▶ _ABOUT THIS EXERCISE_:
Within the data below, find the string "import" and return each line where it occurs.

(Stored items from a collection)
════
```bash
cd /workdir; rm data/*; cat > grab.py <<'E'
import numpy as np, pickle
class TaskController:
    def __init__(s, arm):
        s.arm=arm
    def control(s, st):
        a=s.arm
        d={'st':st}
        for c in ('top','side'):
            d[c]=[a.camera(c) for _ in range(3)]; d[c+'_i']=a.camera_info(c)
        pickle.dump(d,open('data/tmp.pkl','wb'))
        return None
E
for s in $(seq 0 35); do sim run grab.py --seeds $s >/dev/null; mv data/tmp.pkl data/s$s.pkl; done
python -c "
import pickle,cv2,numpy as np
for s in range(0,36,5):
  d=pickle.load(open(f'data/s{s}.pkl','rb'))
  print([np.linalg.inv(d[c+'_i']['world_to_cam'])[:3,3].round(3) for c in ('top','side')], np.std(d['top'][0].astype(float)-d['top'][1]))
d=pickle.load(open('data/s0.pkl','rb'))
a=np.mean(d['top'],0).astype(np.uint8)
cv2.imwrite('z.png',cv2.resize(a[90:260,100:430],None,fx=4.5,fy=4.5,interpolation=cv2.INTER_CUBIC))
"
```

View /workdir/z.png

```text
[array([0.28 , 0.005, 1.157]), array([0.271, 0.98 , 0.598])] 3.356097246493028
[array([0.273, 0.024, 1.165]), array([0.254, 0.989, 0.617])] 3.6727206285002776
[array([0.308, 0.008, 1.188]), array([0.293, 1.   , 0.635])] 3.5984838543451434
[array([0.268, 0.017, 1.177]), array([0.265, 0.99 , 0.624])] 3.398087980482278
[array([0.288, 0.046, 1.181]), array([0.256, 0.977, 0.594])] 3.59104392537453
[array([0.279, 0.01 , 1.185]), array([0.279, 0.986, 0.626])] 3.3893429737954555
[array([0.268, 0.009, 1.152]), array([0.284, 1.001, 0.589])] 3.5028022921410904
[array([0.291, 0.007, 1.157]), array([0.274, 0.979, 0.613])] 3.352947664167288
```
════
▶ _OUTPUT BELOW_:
import numpy as np, pickle
import pickle,cv2,numpy as np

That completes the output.